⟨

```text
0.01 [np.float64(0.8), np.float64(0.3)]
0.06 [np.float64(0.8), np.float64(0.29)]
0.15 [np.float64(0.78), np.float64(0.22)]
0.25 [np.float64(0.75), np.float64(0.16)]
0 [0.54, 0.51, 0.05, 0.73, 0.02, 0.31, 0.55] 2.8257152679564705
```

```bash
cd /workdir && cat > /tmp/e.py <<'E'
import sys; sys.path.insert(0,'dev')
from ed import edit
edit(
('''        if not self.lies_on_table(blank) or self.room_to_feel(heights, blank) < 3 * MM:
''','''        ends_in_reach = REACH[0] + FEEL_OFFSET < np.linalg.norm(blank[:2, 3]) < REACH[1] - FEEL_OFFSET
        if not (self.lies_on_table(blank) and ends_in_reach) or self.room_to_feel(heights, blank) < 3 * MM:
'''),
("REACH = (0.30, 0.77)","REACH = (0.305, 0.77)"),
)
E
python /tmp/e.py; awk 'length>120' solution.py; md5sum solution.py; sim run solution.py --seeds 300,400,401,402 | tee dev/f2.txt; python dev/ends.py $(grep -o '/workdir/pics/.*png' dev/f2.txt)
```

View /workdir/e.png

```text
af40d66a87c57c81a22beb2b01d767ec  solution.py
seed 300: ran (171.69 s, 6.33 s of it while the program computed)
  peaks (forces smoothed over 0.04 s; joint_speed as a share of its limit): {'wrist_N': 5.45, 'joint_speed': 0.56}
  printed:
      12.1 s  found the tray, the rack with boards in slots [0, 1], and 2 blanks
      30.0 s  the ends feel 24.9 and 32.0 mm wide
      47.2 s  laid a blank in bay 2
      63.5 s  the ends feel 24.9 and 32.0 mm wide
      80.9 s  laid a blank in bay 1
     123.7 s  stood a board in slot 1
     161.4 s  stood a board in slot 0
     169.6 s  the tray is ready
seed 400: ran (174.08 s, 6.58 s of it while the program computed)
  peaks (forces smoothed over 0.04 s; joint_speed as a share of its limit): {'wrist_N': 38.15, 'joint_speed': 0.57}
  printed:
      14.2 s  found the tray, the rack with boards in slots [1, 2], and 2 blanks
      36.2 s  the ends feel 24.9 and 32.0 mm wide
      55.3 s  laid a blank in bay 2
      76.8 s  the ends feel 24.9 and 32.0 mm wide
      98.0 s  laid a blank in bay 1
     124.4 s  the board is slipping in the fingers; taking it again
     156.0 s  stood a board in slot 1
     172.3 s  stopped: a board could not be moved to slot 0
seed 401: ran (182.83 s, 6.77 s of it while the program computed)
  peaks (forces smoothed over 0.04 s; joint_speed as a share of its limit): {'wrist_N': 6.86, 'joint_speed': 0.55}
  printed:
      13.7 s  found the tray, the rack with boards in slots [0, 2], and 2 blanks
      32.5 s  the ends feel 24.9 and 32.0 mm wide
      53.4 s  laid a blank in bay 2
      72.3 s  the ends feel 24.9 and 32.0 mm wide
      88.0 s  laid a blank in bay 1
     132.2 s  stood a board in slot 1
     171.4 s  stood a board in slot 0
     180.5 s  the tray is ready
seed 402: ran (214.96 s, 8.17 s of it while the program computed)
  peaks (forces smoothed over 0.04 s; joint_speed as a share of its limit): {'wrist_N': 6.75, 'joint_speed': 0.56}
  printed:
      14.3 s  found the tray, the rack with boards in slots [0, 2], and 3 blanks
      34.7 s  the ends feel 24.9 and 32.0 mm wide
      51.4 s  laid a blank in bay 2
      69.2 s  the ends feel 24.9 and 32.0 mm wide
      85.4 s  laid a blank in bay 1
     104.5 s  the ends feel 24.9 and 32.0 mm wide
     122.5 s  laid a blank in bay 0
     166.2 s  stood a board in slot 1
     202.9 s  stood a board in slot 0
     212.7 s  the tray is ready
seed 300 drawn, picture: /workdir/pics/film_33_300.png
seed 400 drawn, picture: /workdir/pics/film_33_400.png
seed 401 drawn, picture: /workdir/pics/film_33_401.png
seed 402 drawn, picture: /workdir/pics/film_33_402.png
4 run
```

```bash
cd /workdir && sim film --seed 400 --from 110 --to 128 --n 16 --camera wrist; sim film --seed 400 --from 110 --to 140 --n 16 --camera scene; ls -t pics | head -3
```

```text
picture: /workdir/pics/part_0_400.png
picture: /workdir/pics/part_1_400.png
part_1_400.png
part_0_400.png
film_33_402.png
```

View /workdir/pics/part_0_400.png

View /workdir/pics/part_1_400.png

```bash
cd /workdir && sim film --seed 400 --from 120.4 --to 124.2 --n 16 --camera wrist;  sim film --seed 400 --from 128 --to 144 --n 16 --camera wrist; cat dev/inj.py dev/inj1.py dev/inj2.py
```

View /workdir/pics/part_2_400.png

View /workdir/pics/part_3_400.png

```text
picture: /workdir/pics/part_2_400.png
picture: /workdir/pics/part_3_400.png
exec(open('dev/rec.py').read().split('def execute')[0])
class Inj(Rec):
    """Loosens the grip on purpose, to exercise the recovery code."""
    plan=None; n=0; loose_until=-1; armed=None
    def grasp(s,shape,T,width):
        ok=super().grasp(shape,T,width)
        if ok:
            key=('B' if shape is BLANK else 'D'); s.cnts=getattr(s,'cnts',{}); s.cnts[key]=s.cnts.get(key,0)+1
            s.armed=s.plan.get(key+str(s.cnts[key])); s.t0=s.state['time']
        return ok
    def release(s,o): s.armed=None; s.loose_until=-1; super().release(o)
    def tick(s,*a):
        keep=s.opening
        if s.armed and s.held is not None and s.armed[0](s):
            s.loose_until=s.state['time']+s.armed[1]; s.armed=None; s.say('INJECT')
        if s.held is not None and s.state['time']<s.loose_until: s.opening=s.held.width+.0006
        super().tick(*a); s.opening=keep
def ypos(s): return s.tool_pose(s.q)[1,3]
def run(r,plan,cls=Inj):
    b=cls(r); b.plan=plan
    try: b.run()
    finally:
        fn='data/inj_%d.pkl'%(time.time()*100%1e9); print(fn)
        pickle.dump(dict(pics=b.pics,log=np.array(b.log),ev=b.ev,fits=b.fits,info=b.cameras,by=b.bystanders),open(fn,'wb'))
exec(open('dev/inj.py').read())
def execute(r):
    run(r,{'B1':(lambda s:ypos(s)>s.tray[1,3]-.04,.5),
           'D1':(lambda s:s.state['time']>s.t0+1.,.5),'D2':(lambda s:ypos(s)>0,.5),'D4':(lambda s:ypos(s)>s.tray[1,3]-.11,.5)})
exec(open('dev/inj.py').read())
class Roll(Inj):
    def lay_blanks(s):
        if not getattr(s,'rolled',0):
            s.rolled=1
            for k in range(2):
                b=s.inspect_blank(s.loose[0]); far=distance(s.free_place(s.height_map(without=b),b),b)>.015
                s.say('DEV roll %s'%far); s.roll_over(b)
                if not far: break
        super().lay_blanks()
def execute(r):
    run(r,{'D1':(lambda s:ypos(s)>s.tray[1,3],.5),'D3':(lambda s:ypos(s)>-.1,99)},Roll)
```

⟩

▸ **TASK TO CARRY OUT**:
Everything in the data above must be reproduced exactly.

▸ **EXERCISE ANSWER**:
```text
0.01 [np.float64(0.8), np.float64(0.3)]
0.06 [np.float64(0.8), np.float64(0.29)]
0.15 [np.float64(0.78), np.float64(0.22)]
0.25 [np.float64(0.75), np.float64(0.16)]
0 [0.54, 0.51, 0.05, 0.73, 0.02, 0.31, 0.55] 2.8257152679564705
```

```bash
cd /workdir && cat > /tmp/e.py <<'E'
import sys; sys.path.insert(0,'dev')
from ed import edit
edit(
('''        if not self.lies_on_table(blank) or self.room_to_feel(heights, blank) < 3 * MM:
''','''        ends_in_reach = REACH[0] + FEEL_OFFSET < np.linalg.norm(blank[:2, 3]) < REACH[1] - FEEL_OFFSET
        if not (self.lies_on_table(blank) and ends_in_reach) or self.room_to_feel(heights, blank) < 3 * MM:
'''),
("REACH = (0.30, 0.77)","REACH = (0.305, 0.77)"),
)
E
python /tmp/e.py; awk 'length>120' solution.py; md5sum solution.py; sim run solution.py --seeds 300,400,401,402 | tee dev/f2.txt; python dev/ends.py $(grep -o '/workdir/pics/.*png' dev/f2.txt)
```

View /workdir/e.png

```text
af40d66a87c57c81a22beb2b01d767ec  solution.py
seed 300: ran (171.69 s, 6.33 s of it while the program computed)
  peaks (forces smoothed over 0.04 s; joint_speed as a share of its limit): {'wrist_N': 5.45, 'joint_speed': 0.56}
  printed:
      12.1 s  found the tray, the rack with boards in slots [0, 1], and 2 blanks
      30.0 s  the ends feel 24.9 and 32.0 mm wide
      47.2 s  laid a blank in bay 2
      63.5 s  the ends feel 24.9 and 32.0 mm wide
      80.9 s  laid a blank in bay 1
     123.7 s  stood a board in slot 1
     161.4 s  stood a board in slot 0
     169.6 s  the tray is ready
seed 400: ran (174.08 s, 6.58 s of it while the program computed)
  peaks (forces smoothed over 0.04 s; joint_speed as a share of its limit): {'wrist_N': 38.15, 'joint_speed': 0.57}
  printed:
      14.2 s  found the tray, the rack with boards in slots [1, 2], and 2 blanks
      36.2 s  the ends feel 24.9 and 32.0 mm wide
      55.3 s  laid a blank in bay 2
      76.8 s  the ends feel 24.9 and 32.0 mm wide
      98.0 s  laid a blank in bay 1
     124.4 s  the board is slipping in the fingers; taking it again
     156.0 s  stood a board in slot 1
     172.3 s  stopped: a board could not be moved to slot 0
seed 401: ran (182.83 s, 6.77 s of it while the program computed)
  peaks (forces smoothed over 0.04 s; joint_speed as a share of its limit): {'wrist_N': 6.86, 'joint_speed': 0.55}
  printed:
      13.7 s  found the tray, the rack with boards in slots [0, 2], and 2 blanks
      32.5 s  the ends feel 24.9 and 32.0 mm wide
      53.4 s  laid a blank in bay 2
      72.3 s  the ends feel 24.9 and 32.0 mm wide
      88.0 s  laid a blank in bay 1
     132.2 s  stood a board in slot 1
     171.4 s  stood a board in slot 0
     180.5 s  the tray is ready
seed 402: ran (214.96 s, 8.17 s of it while the program computed)
  peaks (forces smoothed over 0.04 s; joint_speed as a share of its limit): {'wrist_N': 6.75, 'joint_speed': 0.56}
  printed:
      14.3 s  found the tray, the rack with boards in slots [0, 2], and 3 blanks
      34.7 s  the ends feel 24.9 and 32.0 mm wide
      51.4 s  laid a blank in bay 2
      69.2 s  the ends feel 24.9 and 32.0 mm wide
      85.4 s  laid a blank in bay 1
     104.5 s  the ends feel 24.9 and 32.0 mm wide
     122.5 s  laid a blank in bay 0
     166.2 s  stood a board in slot 1
     202.9 s  stood a board in slot 0
     212.7 s  the tray is ready
seed 300 drawn, picture: /workdir/pics/film_33_300.png
seed 400 drawn, picture: /workdir/pics/film_33_400.png
seed 401 drawn, picture: /workdir/pics/film_33_401.png
seed 402 drawn, picture: /workdir/pics/film_33_402.png
4 run
```

```bash
cd /workdir && sim film --seed 400 --from 110 --to 128 --n 16 --camera wrist; sim film --seed 400 --from 110 --to 140 --n 16 --camera scene; ls -t pics | head -3
```

```text
picture: /workdir/pics/part_0_400.png
picture: /workdir/pics/part_1_400.png
part_1_400.png
part_0_400.png
film_33_402.png
```

View /workdir/pics/part_0_400.png

View /workdir/pics/part_1_400.png

```bash
cd /workdir && sim film --seed 400 --from 120.4 --to 124.2 --n 16 --camera wrist;  sim film --seed 400 --from 128 --to 144 --n 16 --camera wrist; cat dev/inj.py dev/inj1.py dev/inj2.py
```

View /workdir/pics/part_2_400.png

View /workdir/pics/part_3_400.png

```text
picture: /workdir/pics/part_2_400.png
picture: /workdir/pics/part_3_400.png
exec(open('dev/rec.py').read().split('def execute')[0])
class Inj(Rec):
    """Loosens the grip on purpose, to exercise the recovery code."""
    plan=None; n=0; loose_until=-1; armed=None
    def grasp(s,shape,T,width):
        ok=super().grasp(shape,T,width)
        if ok:
            key=('B' if shape is BLANK else 'D'); s.cnts=getattr(s,'cnts',{}); s.cnts[key]=s.cnts.get(key,0)+1
            s.armed=s.plan.get(key+str(s.cnts[key])); s.t0=s.state['time']
        return ok
    def release(s,o): s.armed=None; s.loose_until=-1; super().release(o)
    def tick(s,*a):
        keep=s.opening
        if s.armed and s.held is not None and s.armed[0](s):
            s.loose_until=s.state['time']+s.armed[1]; s.armed=None; s.say('INJECT')
        if s.held is not None and s.state['time']<s.loose_until: s.opening=s.held.width+.0006
        super().tick(*a); s.opening=keep
def ypos(s): return s.tool_pose(s.q)[1,3]
def run(r,plan,cls=Inj):
    b=cls(r); b.plan=plan
    try: b.run()
    finally:
        fn='data/inj_%d.pkl'%(time.time()*100%1e9); print(fn)
        pickle.dump(dict(pics=b.pics,log=np.array(b.log),ev=b.ev,fits=b.fits,info=b.cameras,by=b.bystanders),open(fn,'wb'))
exec(open('dev/inj.py').read())
def execute(r):
    run(r,{'B1':(lambda s:ypos(s)>s.tray[1,3]-.04,.5),
           'D1':(lambda s:s.state['time']>s.t0+1.,.5),'D2':(lambda s:ypos(s)>0,.5),'D4':(lambda s:ypos(s)>s.tray[1,3]-.11,.5)})
exec(open('dev/inj.py').read())
class Roll(Inj):
    def lay_blanks(s):
        if not getattr(s,'rolled',0):
            s.rolled=1
            for k in range(2):
                b=s.inspect_blank(s.loose[0]); far=distance(s.free_place(s.height_map(without=b),b),b)>.015
                s.say('DEV roll %s'%far); s.roll_over(b)
                if not far: break
        super().lay_blanks()
def execute(r):
    run(r,{'D1':(lambda s:ypos(s)>s.tray[1,3],.5),'D3':(lambda s:ypos(s)>-.1,99)},Roll)
```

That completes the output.